Elabd Abdelrahman, Razavimaleki Vesal, Huang Shi-Yu, Duarte Javier, Atkinson Markus, DeZoort Gage, Elmer Peter, Hauck Scott, Hu Jin-Xuan, Hsu Shih-Chieh, Lai Bo-Cheng, Neubauer Mark, Ojalvo Isobel, Thais Savannah, Trahms Matthew
Department of Physics and Astronomy, University of Pennsylvania, Philadelphia, PA, United States.
Department of Physics, University of California, San Diego, La Jolla, CA, United States.
Front Big Data. 2022 Mar 23;5:828666. doi: 10.3389/fdata.2022.828666. eCollection 2022.
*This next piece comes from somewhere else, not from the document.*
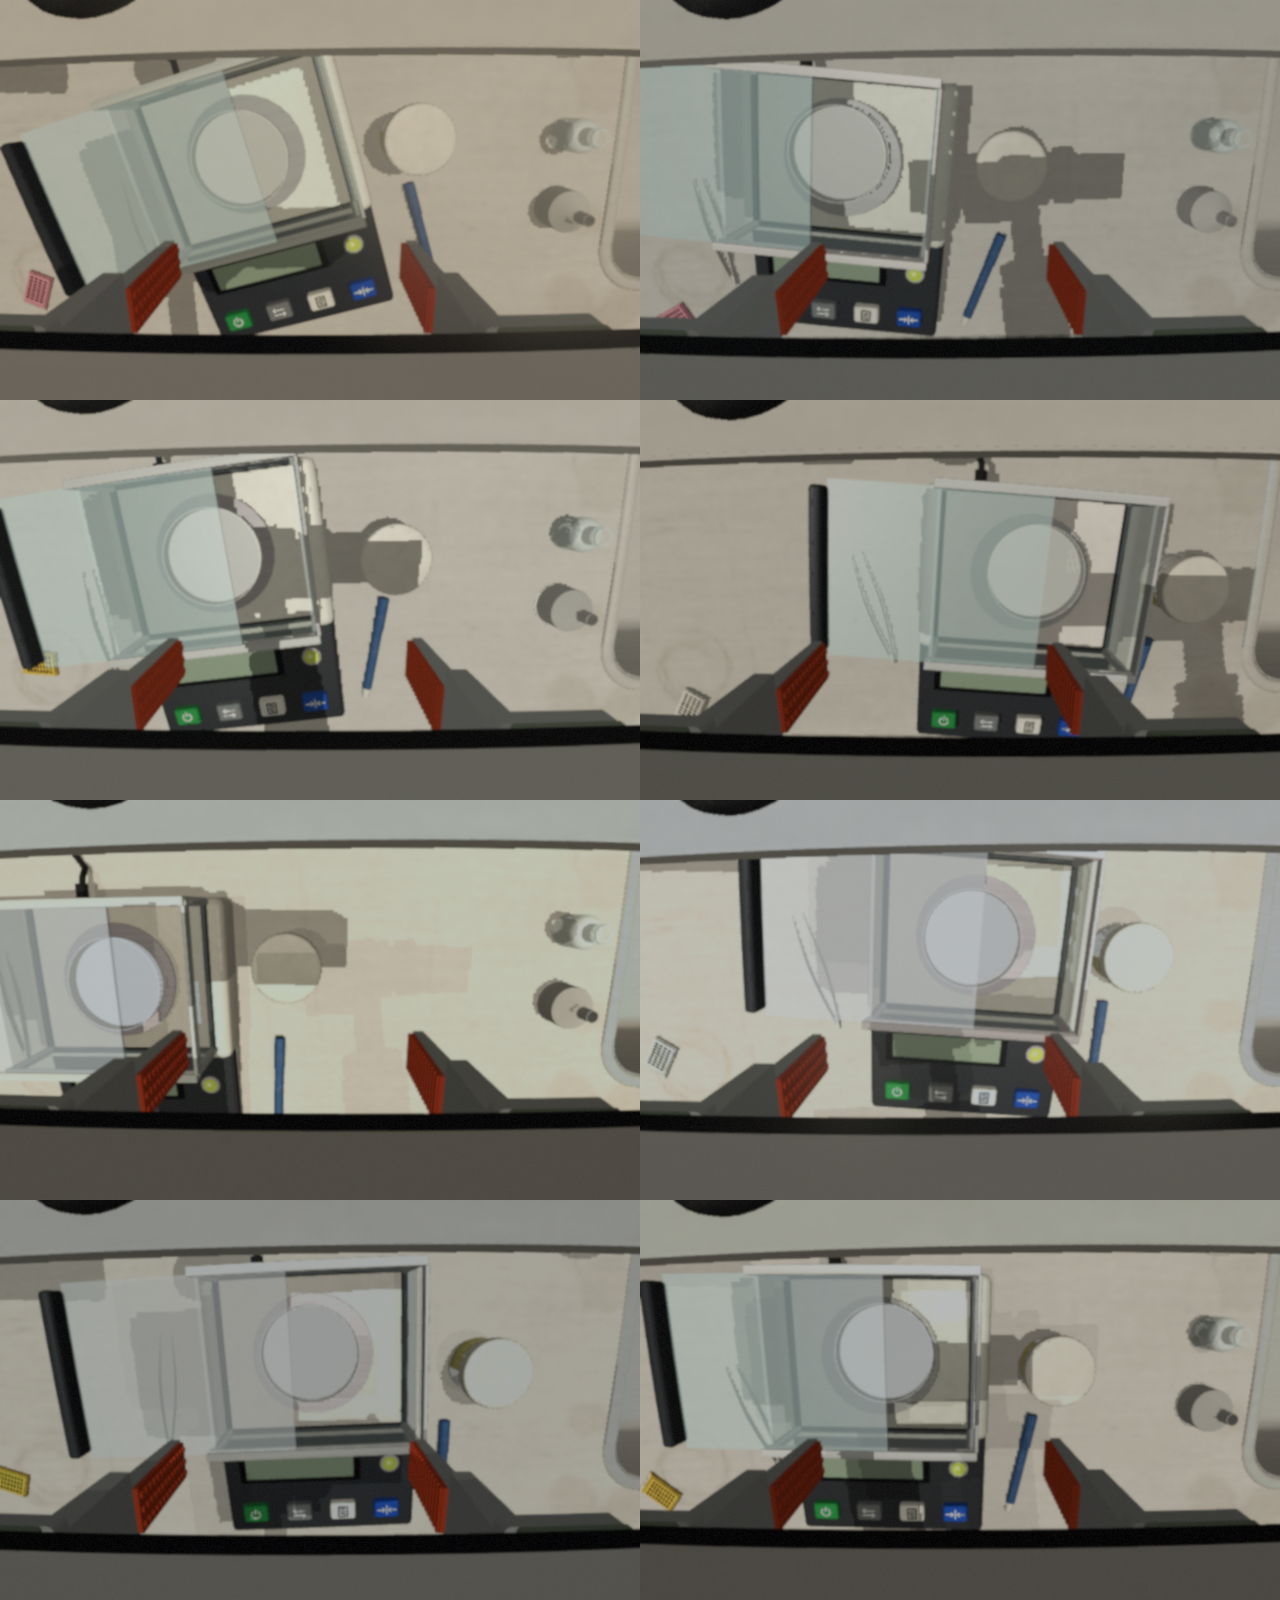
The determination of charged particle trajectories in collisions at the CERN Large Hadron Collider (LHC) is an important but challenging problem, especially in the high interaction density conditions expected during the future high-luminosity phase of the LHC (HL-LHC). Graph neural networks (GNNs) are a type of geometric deep learning algorithm that has successfully been applied to this task by embedding tracker data as a graph-nodes represent hits, while edges represent possible track segments-and classifying the edges as true or fake track segments. However, their study in hardware- or software-based trigger applications has been limited due to their large computational cost. In this paper, we introduce an automated translation workflow, integrated into a broader tool called hls4ml, for converting GNNs into firmware for field-programmable gate arrays (FPGAs). We use this translation tool to implement GNNs for charged particle tracking, trained using the TrackML challenge dataset, on FPGAs with designs targeting different graph sizes, task complexites, and latency/throughput requirements. This work could enable the inclusion of charged particle tracking GNNs at the trigger level for HL-LHC experiments.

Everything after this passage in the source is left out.